Un conseil de presse  permettrait de régler des problèmes de déontologie

Les trois premiers du classement sont la Finlande, les Pays-Bas, la Norvège. Dans ces pays, note Antoine Héry, le respect pour la liberté de la presse est notamment dû à « l’articulation entre la position sociale du journaliste et le reste de la société. Le journaliste a un rôle à jouer et il est respecté pour ça. L’usage démocratique fait que même le rédacteur en chef a du mal à imposer sa volonté à un journaliste. Il existe certains mécanismes qui protègent les rédacteurs : des associations de journalistes plus fortes qu’en France, des conseils de presse qui leur donnent la possibilité de s’exprimer sans aucun contrôle. » Antoine Héry  poursuit : « Le débat pour l’instauration d’une instance similaire existe en France.
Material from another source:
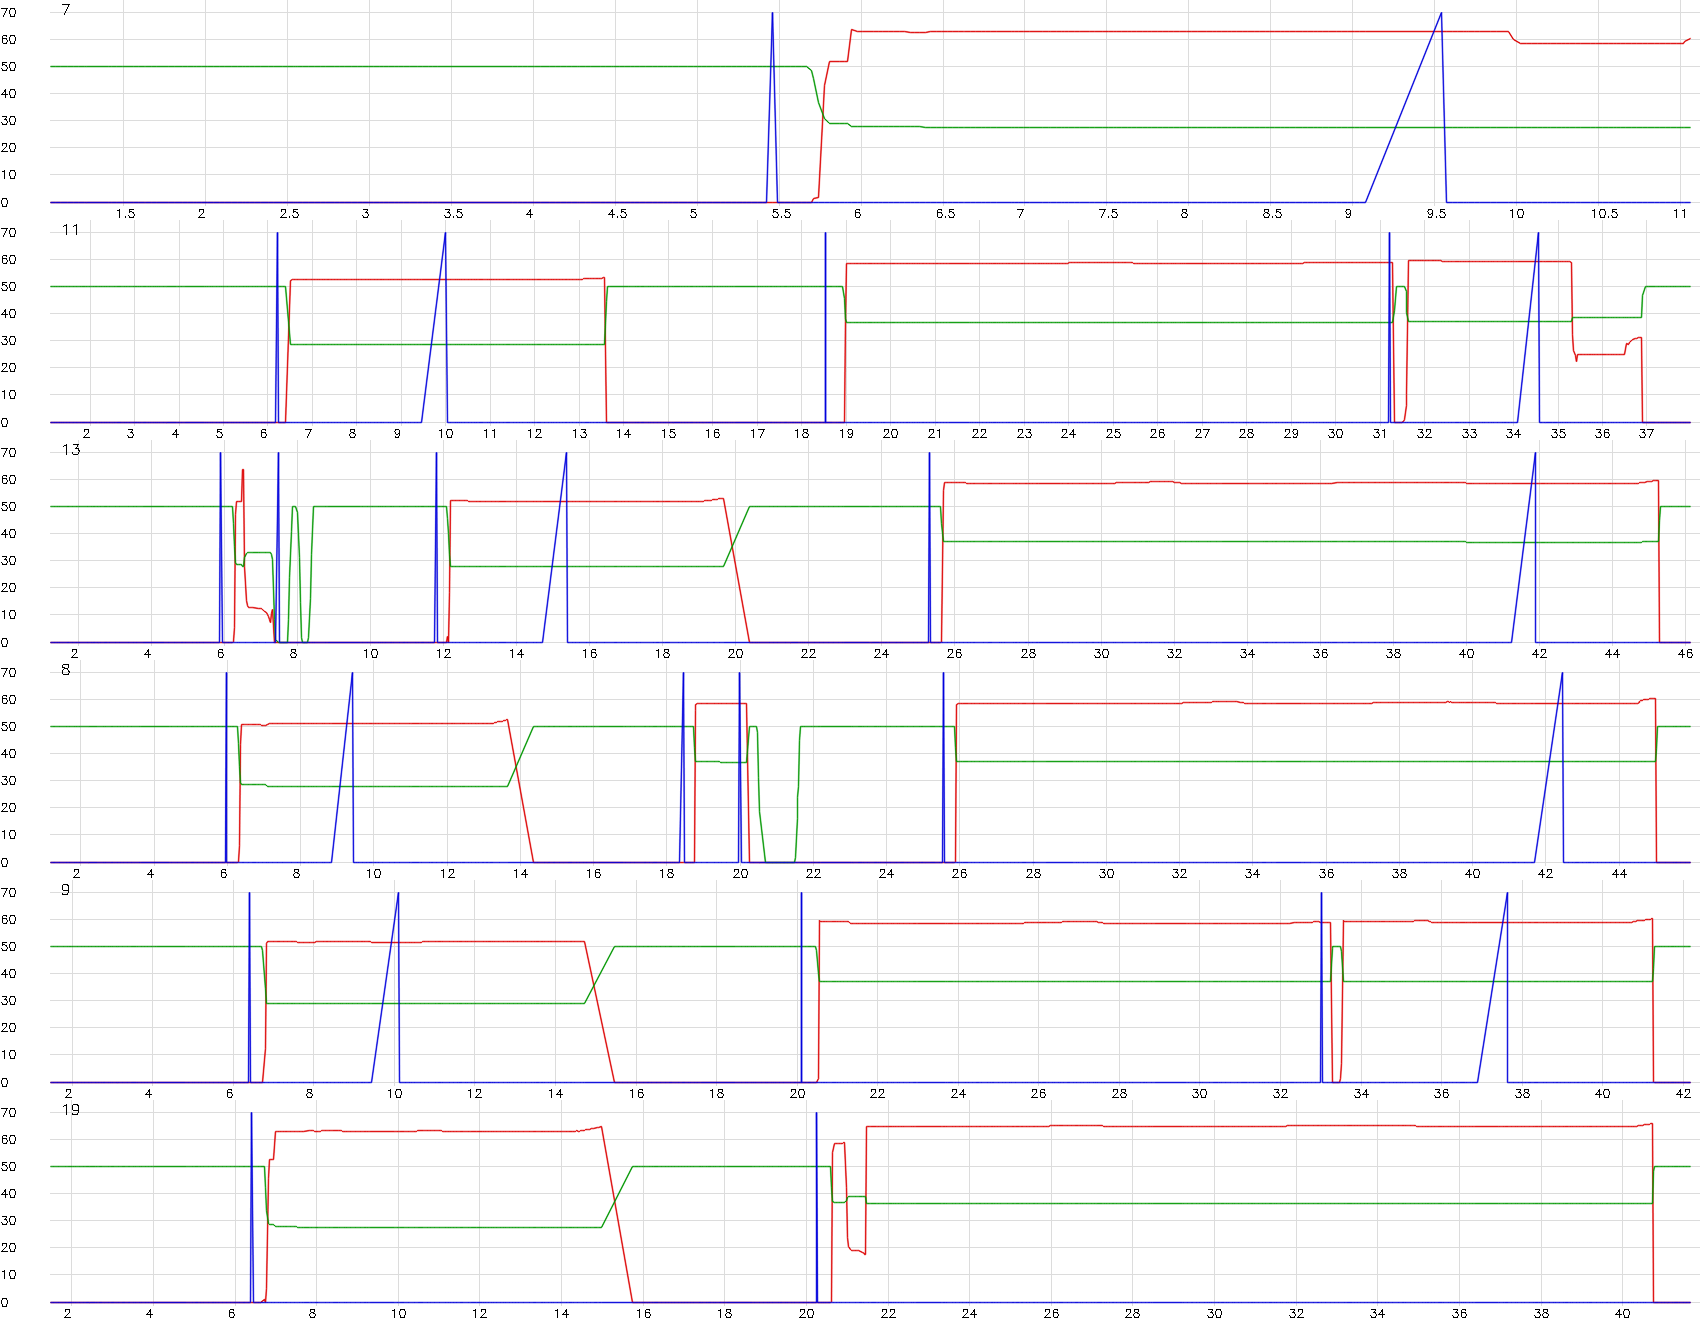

Un conseil pourrait permettre de régler des problèmes de déontologie. Au Québec où le système existe, ce conseil est encadré par un président entouré d’un collège tripartite formé de patrons de presse, de journalistes et de la société civile. Il est saisi de cas de violations de la charte éthique des journalistes et garantit le maintien d’un écosystème vertueux. »

En Belgique, deux démonstrations du rôle d’un conseil de presse

Le conseil de presse est de plus en plus incontournable dans le paysage médiatique de Belgique. On devrait dire les conseils de presse, puisque, fédéralisme oblige, il y a deux organes indépendants de régulation en Belgique, le Raad voor de Journalistiek flamand et le Conseil de Déontologie Journalistique francophone. Deux affaires ont  ces dernières semaines validé leur nécessité.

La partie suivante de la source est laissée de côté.